Yıllardır okuduğum, dinlediğim, dilden dile anlatılan, zaman zaman yazılan bir hikâye. Aklımda kaldığı kadarıyla kendi cümlelerimle , uslubumla anlatmaya çalıştım. Önemli mesaj veren bir hikâye. Tabiki anlayana!
Osmanlı padişahı Yavuz Sultan Selim, Günlerden bir gün halkın sorunlarını yerinde daha yakından görmek onların nasıl yaşadıklarını kendisi hakkında ne düşündüklerini anlamak için kıyafet değiştirip şehire giderek gün boyu gezmeye karar vermiş. Bunun için yardımcılarını etrafına toplayarak bu kararını açıkladıktan sonra, derhal kendisine bir elbise getirilmesini emretmiş, çok geçmeden pırıl pırıl olan çok güzel bir kıyafet getirmişler, ancak bu padişahın sarayda giydiği elbiselerden biriymiş. Padişah bunu görünce çok kızmış ve;
-Ben sizden eski, yıpranmış, halkın giydiği kıyafetlerden istedim. Bunları değil !
Derhal emrini yerine getirmişler. Çünkü halktan kimsenin onu tanımaması gerekiyormuş, hemen saray kıyafetlerini çıkarıp eski püskü elbiseler giyerek sabah erkenden saraydan ayrılıp tek başına Şehirin yolunu tutmuş.
Yolda giderken çok sayıda insana rastlamış, bunların üzerinde eskimiş, yırtık yamalı giysileri varmış, herkes kendi işinde çalışıyor, zor şartlarda geçiniyormuş. Şehirin çeşitli yerlerinde bir süre gezmiş, tabiiki hiç kimse onun padişah olduğunu bilmiyormuş. Son olarak kuşların satıldığı kuş pazarına gitmiş.

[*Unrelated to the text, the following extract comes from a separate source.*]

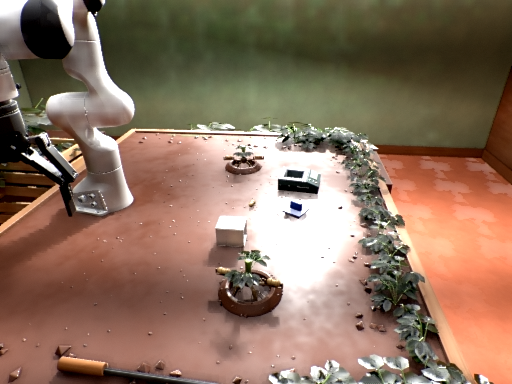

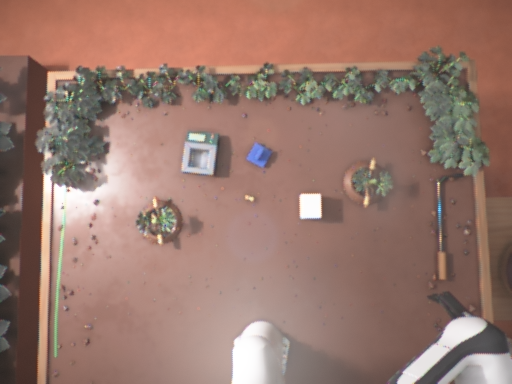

Burada her cins kuş varmış, çok kalabalıkmış, her taraftan kuş sesleri geliyormuş, orada bulunanlar, kuşları yakından izliyor, takas edenler, satın alanlar, gezmek, görmek için gelenlerle doluymuş, bir panayır yeri gibiymiş. Özellikle avcılar avladıkları kuşları satıyormuş, padişah kuş pazarında gezerken gözü bir grup kınalı kekliğe ilişmiş, usulcana yanaşmış. Bunların üzerinde tanesi 10 altın yazarken, yine aynı yerde altın bir kafeste bulunan başka bir kınalı kekliğin üzerinde ise 200 altın yazıyormuş, Bunu gören padişah çok merak etmiş, hemen satıcıya sormuş:
– Bu kekliğin keramet nedir ki diğer kekliklerin tanesi 10 altın iken, bu kekliğin fiyatı 200 altın, bunun özelliği ne?
Satıcı cevap vermiş:
-Bu keklik kuş bakıcısı tarafından av için çok özel bir eğitim görmüştür ve çok güzel ötüyor, o kadar güzel ötüyor ki, avcılar kekliklere tuzak kurarken bunu kullanıyor, çünkü av sırasında Bunun ötüşünü duyan ne kadar keklik varsa onun sesine, ötüşüne gelip kurulan tuzağa düşüyorlar , böylece avcılar da bu tuzağa düşen keklikleri avlıyorlar, İşte bunun için bu kekliğin fiyatı 200 altındır, der.
Satıcıyı dinleyen Padişah hemen kuşağından altın kesesini çıkarıp ;
-Bu kekliği 200 altına satın alıyorum der ve 200 altın vererek satın alır . Kekliği kafesten çıkarır çıkarmaz hemen orada kafasını koparıp öldürür.
Kuş satıcısı bu duruma çok şaşırır ve sinirlenerek padişaha bağırır;
-Yahu sen ne yaptın, be adam! Hiç Allah’tan korkmaz mısın be hey zalim, vicdansız? En kıymetli, en pahalı kekliğimin kafasını neden kopardın, onu neden öldürdün? Üstelik 200 altın verdin.
Padişah cevap vermiş:
-Kafasını kopardığım bu keklik, güzel sesiyle öterek diğer keklikleri avcıların tuzağına düşürmeye çalışan hain bir kekliktir, çünkü bunun için eğitilmiştir, kendi ırkına ihanet eden bir hayvandır, bunun gibi hainlerin cezası ölümdür. Bu nedenle kafasını koparıp öldürdüm . Hak ettiği cezayı verdim, der ve öfkeyle oradan uzaklaşır.
SONUÇ:Kendi ırkına ihanet eden keklikler var oldukça avcılar daha çoook kekliği tuzağa düşürür.